Пугающая и сладкая боль набухла внутри моих глаз, перекатилась под лоб, охватила виски и потянула меня от таблицы к портрету женщины. Пока я приближался к ней опасливыми шагами, Яков бросился к окну, чтобы выглянуть наружу. «Смотри! Смотри!» — радостно и взволнованно позвал он, схватил меня за полу рубашки и показал куда-то вверх.
Доносившиеся до нас пощелкивания запрыгали по дереву, оказавшись маленькой багряной птичкой. Три далекие точки стали людьми.
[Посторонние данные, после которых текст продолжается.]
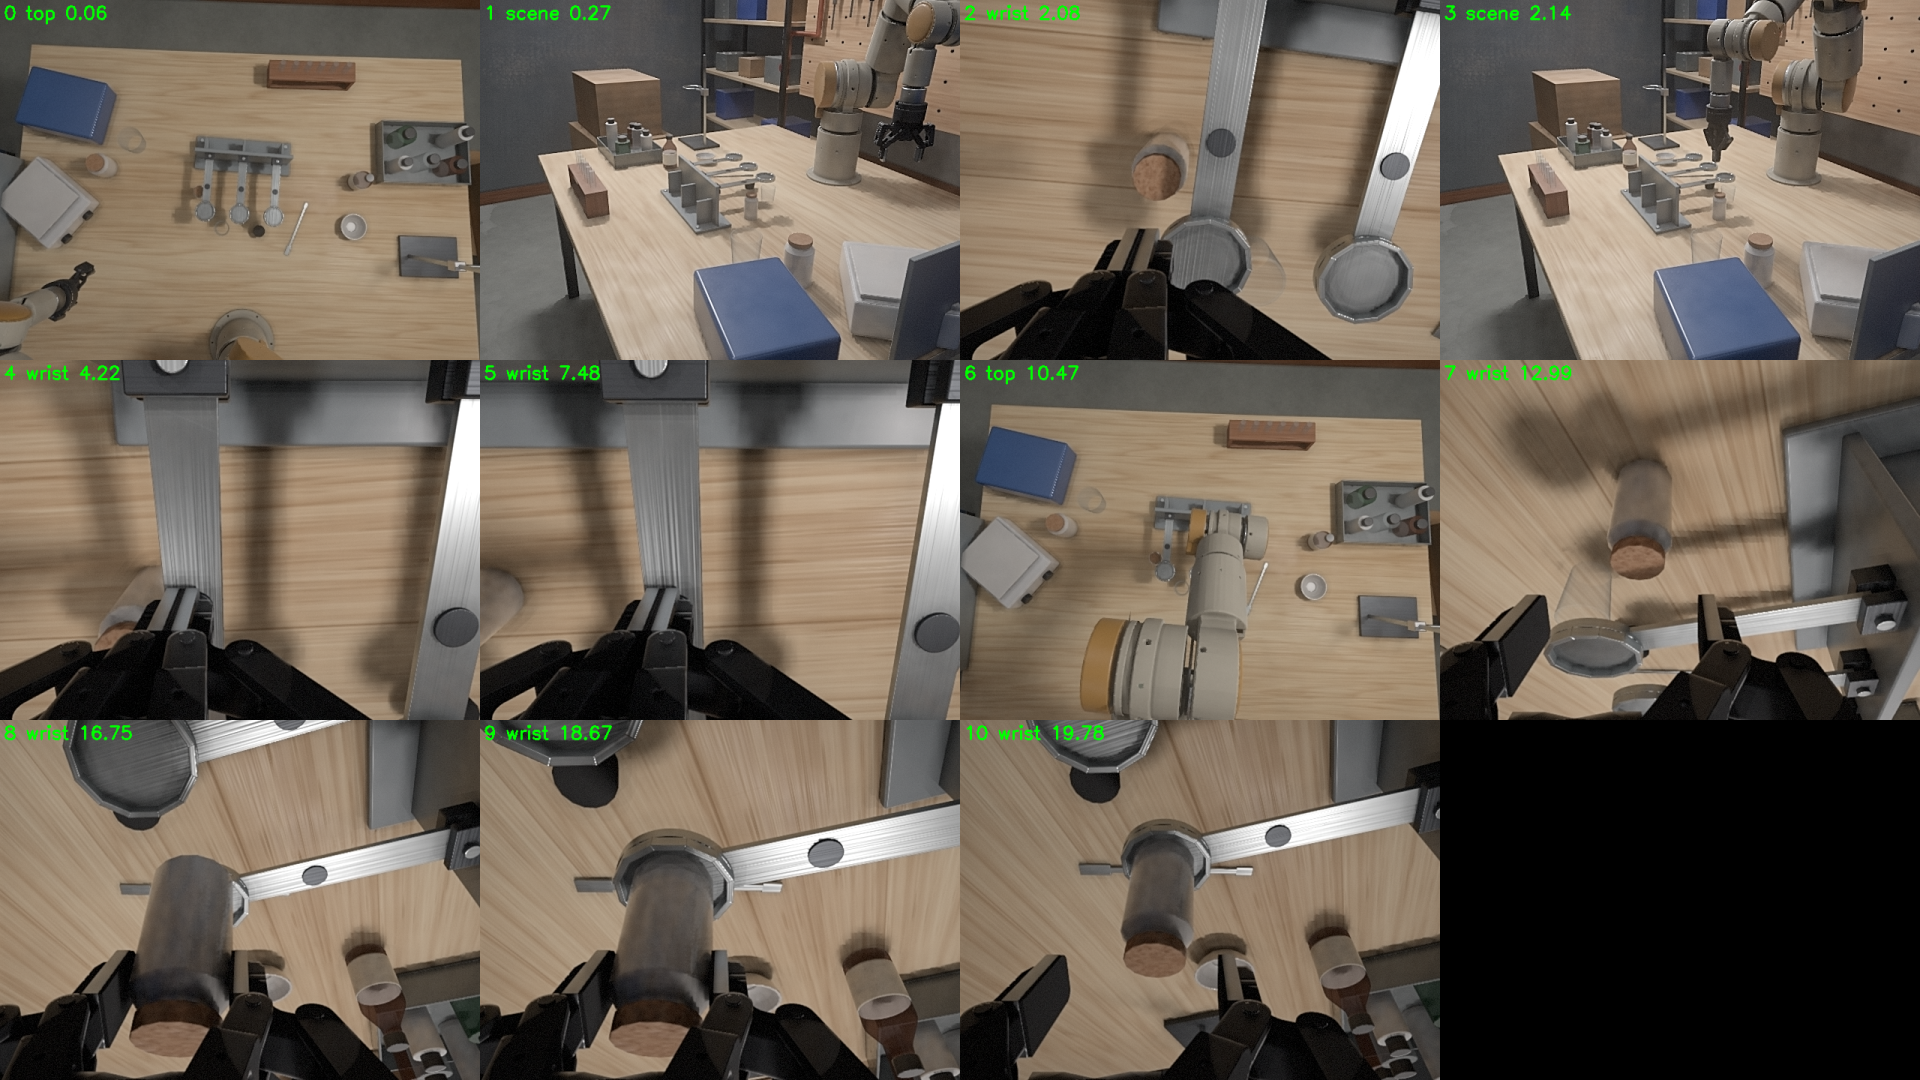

Двое из них, с кудрявыми волосами, в коротких и широких брюках цвета хаки, вдруг замахнулись и так ударили третьего, что он упал на землю. Из глубины неба выплыл и обрел форму желто-красный воздушный змей, которого раньше там не было. Я посмотрел вдаль, на лежащего на земле побитого человека, потом на змея и смутно понял, что новые линзы обострили мое зрение, но укоротили его дистанцию. До сих пор небо не имело пределов, а теперь оно выглядело как отчетливая, непроницаемая скорлупа, сквозь которую не дано было пробиться даже новым очкам.
— А нитку все равно не видно, — сказал я.
— Какую нитку? — спросил врач.
— От змея, — сказал я, снова подошел к женщине на картине, и увидел, что ее груди, стесняясь и страшась новой силы моих глаз, отодвинулись друг от друга. Сегодня я уже не помню, была она рыжая или черноволосая, в платье с глубоким вырезом или с обнаженной грудью и только в штанишках на голом теле, и, когда несколько дней назад я вытащил из чемодана репродукции «Венеры Урбинской» и «Одалиски в серых шальварах» и спросил Якова, какая из них висела в глазном кабинете, он удивился: «О чем ты говоришь? Какая картина?» Я порой не могу понять, действительно у нас такая разная память, или мы попросту делим ее на двоих.